Christianity stands on the threshold of a new reformation. The Church is, in the words of St Augustine, ever reforming, “semper reformanda”. From Martin Luther, the great teacher of the paradoxical wisdom of the Cross and disciple of the great German mystics, we must learn in these times to be sensitive to how God’s power is manifested – “sub contrario” – in our crises and weaknesses. “My grace is sufficient for you” – these words of Christ to the Apostle Paul apply to us, too, whenever we are tempted to lose hope in the dark nights of history. Reformation is necessary where form inhibits the dynamism of the living core. The core of Christianity is the risen, living Christ, living in the faith, the hope and the love of men and women in the Church and beyond its visible boundaries. These boundaries need to be expanded, and all our human outward expressions of faith need to be transformed if they stand in the way of our desire to hear and understand God’s Word. Two parallel Reformations in the sixteenth century, the Lutheran Reformation and the Catholic Reformation, enriched, renewed and deepened Christianity, but they also divided it. The twentieth century also saw the beginning of two great parallel reformations – the global expansion of Pentecostal Christianity and the Second Vatican Council. The Council marked the transition of the Catholic Church from “Catholicism” (confessional closedness, counterculture to Protestantism and modern­ity) to Catholicity, universal ecumenical openness. The present-day reformation can build on both of these “unfinished revolutions” and take an important step towards Christian unity: one body, one Spirit, one hope.

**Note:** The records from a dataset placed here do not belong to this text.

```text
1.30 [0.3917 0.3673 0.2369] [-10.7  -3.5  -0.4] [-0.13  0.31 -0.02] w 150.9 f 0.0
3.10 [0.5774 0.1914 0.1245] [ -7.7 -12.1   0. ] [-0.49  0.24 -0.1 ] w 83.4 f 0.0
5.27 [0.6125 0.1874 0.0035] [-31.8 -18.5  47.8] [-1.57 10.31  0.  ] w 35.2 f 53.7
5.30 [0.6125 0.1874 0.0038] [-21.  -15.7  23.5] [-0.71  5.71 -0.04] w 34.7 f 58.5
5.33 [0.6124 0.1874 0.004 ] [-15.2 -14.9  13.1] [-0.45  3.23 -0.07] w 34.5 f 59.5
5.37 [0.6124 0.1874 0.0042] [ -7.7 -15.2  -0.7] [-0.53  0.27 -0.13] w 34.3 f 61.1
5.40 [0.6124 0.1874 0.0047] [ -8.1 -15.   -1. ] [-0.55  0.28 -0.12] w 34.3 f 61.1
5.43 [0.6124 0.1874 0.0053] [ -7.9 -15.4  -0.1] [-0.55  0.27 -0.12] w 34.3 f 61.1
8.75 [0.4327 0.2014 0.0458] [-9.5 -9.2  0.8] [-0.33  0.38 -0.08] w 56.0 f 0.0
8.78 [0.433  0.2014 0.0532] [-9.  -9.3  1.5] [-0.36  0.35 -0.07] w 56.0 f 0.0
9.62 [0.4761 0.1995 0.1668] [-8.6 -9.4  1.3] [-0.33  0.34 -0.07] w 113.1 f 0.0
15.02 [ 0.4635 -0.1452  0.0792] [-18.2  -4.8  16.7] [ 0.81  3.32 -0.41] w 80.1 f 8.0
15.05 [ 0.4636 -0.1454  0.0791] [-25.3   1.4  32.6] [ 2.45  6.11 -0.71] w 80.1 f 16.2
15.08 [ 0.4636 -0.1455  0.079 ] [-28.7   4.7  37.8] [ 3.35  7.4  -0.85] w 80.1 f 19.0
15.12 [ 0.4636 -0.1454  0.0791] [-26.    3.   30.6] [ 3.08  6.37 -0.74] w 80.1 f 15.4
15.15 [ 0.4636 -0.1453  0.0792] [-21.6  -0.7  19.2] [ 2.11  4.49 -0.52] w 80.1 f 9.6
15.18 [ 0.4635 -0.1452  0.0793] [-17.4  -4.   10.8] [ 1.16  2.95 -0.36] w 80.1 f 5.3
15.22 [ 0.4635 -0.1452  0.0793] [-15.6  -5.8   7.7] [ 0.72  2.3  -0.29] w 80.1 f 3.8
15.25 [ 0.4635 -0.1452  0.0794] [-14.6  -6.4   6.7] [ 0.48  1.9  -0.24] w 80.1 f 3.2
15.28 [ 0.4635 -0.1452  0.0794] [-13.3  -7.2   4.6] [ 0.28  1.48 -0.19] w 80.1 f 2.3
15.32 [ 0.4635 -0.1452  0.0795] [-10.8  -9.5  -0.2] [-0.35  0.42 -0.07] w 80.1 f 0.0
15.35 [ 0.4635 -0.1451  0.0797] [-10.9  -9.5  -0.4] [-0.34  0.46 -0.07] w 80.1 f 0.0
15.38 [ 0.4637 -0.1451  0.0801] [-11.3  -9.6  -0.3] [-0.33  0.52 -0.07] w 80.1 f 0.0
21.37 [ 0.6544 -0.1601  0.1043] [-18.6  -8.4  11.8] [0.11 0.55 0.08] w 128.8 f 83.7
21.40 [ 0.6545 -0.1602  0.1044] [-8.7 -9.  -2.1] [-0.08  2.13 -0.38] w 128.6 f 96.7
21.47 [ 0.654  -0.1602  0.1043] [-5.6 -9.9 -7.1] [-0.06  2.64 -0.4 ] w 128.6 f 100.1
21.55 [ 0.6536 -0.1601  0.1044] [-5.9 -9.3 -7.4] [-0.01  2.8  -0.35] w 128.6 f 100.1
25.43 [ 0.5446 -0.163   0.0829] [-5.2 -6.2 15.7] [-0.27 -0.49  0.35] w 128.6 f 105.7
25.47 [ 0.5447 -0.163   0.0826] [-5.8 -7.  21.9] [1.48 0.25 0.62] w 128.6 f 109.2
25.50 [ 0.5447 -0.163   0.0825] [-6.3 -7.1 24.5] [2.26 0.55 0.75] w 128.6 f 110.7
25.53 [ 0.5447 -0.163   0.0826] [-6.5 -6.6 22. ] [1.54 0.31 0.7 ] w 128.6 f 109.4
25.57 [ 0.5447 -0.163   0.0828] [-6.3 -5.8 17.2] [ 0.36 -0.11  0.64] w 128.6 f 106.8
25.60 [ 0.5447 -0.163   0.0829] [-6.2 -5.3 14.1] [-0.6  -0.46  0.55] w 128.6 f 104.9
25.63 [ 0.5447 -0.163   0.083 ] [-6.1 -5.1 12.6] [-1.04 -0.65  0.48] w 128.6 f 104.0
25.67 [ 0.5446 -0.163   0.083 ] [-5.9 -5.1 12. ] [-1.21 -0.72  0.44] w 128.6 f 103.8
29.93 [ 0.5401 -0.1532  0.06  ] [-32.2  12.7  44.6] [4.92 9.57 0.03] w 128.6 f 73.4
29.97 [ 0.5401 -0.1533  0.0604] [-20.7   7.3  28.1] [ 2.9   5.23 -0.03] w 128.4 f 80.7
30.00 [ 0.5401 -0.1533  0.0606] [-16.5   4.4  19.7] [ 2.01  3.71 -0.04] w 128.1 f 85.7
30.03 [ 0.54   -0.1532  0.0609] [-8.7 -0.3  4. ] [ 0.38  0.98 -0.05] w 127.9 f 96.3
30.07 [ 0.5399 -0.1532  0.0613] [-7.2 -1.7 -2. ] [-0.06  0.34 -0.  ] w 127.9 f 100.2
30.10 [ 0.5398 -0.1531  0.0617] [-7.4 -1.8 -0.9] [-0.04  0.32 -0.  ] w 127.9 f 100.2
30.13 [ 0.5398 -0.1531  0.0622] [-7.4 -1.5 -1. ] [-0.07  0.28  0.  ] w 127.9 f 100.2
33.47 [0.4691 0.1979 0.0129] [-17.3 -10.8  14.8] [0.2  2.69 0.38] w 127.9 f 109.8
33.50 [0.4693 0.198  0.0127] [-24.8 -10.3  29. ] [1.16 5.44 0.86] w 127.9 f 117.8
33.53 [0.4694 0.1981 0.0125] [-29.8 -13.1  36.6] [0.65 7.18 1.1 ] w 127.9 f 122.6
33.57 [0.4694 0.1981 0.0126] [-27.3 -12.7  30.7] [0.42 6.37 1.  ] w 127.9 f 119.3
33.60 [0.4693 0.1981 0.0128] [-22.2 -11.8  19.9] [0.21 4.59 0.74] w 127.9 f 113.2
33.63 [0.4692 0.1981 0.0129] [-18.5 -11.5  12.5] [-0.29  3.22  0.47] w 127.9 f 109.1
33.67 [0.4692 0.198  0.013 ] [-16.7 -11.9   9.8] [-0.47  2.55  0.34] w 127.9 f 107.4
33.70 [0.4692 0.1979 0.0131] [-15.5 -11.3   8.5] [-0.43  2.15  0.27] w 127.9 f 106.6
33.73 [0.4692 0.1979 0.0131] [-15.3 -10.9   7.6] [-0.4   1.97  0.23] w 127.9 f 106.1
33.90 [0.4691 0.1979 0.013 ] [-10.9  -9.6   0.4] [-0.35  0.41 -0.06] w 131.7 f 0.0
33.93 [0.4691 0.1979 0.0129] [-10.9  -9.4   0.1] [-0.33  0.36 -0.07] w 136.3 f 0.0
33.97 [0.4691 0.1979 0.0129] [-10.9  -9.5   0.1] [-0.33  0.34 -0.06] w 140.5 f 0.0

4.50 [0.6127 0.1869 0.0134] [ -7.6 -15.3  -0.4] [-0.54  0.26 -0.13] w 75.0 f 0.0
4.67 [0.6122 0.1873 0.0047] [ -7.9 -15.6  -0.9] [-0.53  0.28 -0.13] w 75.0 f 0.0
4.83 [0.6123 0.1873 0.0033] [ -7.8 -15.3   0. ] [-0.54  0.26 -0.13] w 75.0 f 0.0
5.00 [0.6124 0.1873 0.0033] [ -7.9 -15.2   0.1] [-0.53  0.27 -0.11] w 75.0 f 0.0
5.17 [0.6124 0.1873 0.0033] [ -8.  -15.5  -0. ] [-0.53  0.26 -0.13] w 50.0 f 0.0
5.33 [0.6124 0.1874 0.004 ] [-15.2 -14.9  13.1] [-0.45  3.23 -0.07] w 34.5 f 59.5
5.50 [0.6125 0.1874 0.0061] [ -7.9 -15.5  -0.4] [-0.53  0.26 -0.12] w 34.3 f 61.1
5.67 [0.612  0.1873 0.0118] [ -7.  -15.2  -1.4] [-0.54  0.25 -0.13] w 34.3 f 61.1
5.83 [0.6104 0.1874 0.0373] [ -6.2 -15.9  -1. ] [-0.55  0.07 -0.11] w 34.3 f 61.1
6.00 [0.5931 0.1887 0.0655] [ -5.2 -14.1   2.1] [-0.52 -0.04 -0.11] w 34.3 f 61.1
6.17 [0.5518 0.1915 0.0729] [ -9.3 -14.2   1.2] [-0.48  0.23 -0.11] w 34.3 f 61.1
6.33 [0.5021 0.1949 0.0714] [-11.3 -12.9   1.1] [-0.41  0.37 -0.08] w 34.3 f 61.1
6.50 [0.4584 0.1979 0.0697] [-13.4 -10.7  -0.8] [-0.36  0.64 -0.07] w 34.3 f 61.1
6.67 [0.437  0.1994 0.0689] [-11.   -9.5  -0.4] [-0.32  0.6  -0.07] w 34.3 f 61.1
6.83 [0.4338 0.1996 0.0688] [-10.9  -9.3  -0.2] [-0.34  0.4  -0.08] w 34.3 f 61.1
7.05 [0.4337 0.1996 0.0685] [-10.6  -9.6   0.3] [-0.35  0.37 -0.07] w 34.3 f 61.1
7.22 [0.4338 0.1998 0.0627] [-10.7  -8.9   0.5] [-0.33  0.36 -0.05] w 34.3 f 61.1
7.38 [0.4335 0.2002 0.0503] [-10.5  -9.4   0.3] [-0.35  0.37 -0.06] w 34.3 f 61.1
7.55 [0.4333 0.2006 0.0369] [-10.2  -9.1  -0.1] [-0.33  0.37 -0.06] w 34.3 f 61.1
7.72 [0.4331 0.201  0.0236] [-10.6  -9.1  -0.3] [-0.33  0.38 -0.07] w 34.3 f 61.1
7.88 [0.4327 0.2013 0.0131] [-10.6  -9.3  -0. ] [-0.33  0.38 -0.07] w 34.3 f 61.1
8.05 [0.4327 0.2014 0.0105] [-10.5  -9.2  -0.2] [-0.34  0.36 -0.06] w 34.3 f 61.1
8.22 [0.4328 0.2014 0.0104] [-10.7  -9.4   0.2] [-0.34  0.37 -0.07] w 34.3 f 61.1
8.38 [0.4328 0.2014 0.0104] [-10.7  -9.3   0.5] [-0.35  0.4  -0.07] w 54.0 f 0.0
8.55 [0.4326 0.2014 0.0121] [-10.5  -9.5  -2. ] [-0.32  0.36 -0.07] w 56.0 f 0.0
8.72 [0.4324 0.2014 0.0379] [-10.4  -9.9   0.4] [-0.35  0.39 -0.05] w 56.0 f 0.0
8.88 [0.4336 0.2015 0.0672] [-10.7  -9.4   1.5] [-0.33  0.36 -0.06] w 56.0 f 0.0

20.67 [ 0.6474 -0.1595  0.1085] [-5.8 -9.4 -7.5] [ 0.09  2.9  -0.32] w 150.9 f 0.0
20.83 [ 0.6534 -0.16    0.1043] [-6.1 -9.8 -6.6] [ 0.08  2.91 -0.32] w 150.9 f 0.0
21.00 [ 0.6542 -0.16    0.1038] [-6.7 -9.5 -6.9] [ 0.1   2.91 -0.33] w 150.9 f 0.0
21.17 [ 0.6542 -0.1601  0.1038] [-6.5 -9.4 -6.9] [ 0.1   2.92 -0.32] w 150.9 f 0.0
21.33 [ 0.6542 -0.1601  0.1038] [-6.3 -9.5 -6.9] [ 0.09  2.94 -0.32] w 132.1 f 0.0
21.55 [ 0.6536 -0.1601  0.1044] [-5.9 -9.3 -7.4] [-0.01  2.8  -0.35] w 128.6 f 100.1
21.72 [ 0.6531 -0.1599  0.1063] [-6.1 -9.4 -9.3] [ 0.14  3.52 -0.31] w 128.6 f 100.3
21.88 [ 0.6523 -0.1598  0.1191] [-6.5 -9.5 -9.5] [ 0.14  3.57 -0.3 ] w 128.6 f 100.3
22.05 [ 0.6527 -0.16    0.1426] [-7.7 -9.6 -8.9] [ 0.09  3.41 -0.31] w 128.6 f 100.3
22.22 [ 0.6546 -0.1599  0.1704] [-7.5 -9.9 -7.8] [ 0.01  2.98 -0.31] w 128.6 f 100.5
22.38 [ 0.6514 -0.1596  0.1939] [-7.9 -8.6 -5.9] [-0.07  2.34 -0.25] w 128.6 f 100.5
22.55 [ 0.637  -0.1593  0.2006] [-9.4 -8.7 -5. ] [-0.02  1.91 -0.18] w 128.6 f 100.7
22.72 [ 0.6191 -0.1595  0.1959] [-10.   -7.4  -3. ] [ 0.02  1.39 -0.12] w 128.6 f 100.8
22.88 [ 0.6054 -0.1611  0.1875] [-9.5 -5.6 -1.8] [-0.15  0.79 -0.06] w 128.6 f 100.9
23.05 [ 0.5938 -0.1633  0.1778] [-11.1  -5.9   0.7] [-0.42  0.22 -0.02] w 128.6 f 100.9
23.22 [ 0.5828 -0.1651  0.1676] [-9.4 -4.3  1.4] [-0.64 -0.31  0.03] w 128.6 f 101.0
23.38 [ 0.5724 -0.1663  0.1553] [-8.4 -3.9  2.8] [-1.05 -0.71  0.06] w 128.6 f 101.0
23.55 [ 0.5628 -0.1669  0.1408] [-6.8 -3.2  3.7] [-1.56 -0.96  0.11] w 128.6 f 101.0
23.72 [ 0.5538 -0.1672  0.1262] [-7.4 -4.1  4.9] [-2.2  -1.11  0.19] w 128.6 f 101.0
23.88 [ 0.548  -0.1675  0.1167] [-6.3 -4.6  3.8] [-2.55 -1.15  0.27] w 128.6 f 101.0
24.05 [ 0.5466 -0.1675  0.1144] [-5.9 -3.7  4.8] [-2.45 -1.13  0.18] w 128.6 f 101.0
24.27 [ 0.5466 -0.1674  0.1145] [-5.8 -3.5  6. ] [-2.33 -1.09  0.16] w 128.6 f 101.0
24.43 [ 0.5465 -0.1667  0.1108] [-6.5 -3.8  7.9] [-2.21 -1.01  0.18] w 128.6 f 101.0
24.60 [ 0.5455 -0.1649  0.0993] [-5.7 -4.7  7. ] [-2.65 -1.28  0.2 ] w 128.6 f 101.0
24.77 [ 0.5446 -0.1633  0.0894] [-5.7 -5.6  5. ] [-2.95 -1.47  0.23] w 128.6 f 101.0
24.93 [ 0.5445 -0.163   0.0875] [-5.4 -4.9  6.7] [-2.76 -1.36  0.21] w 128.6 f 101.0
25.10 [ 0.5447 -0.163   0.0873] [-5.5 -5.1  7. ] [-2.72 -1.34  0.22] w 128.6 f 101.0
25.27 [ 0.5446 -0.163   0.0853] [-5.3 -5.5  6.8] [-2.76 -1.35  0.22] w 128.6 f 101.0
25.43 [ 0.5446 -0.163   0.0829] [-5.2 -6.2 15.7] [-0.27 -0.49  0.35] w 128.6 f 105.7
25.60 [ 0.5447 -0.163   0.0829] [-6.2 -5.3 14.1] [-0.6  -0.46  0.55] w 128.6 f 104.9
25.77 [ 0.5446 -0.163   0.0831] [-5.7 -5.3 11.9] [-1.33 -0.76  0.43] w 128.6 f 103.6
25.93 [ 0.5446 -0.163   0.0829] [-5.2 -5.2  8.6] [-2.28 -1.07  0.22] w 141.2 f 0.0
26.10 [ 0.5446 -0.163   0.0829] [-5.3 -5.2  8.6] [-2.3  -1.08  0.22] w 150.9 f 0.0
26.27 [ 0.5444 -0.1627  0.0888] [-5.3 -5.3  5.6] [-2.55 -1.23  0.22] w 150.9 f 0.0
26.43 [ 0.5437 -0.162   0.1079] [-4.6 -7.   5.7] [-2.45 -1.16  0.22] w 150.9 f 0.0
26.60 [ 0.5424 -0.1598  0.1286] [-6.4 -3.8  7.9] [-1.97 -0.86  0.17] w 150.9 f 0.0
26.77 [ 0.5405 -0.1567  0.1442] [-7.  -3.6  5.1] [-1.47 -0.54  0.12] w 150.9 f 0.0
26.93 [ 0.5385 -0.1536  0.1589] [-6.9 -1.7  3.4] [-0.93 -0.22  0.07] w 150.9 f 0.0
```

But we will only receive the gift of unity among Christians if we engage in a common journey towards an even wider and deeper ecumenism. Unity among Christians cannot be the ultimate goal of the new reformation; it can only be a by-product of an effort to bring the whole human family together and to assume a common responsibility for the whole of Creation. The new reformation must strengthen the consciousness of Christian co-responsibility for the whole “body” of which we are part through the mystery of the Incarnation: the whole human family and for our common world. We need to have the courage to transcend the current forms and boundaries of Christianity. The mission of the Church is an instrument of reconciliation and healing of the wounds of our common world. We strive for unity not to make Christianity more powerful and influential but to make it more credible: to make the world believe. We are to communicate the message entrusted to us in a credible, intelligible and convincing way. Tensions between Christians undermine that credibility. St Paul calls Christians not to uniformity but to mutual respect and harmony among the various parts of the body. This unity in diversity is to be the beginning, the source and the example of coexistence within the whole human family. The first reformation arose from the courage of St Paul to lead young Christianity out of the narrow confines of one of the Jewish sects. He presented it as a universal offer, transcending religious, cultural, social and gender boundaries: it no longer matters whether one is Jew or Gentile, male or female, free or slave – we are all new creatures in Christ. Today, too, Christianity is faced with the need to transcend existing mental and institutional, confessional, cultural and social boundaries. We must be more open and receptive to God’s call, hidden in the pains and anxieties, joys and hopes of the people with whom we share our common world. The history of the world and the history of the Church is neither a one-way progress nor a permanent decline and alienation from an idealised past, but an open drama, a constant struggle between grace and sin, faith and unbelief, waged in every human heart.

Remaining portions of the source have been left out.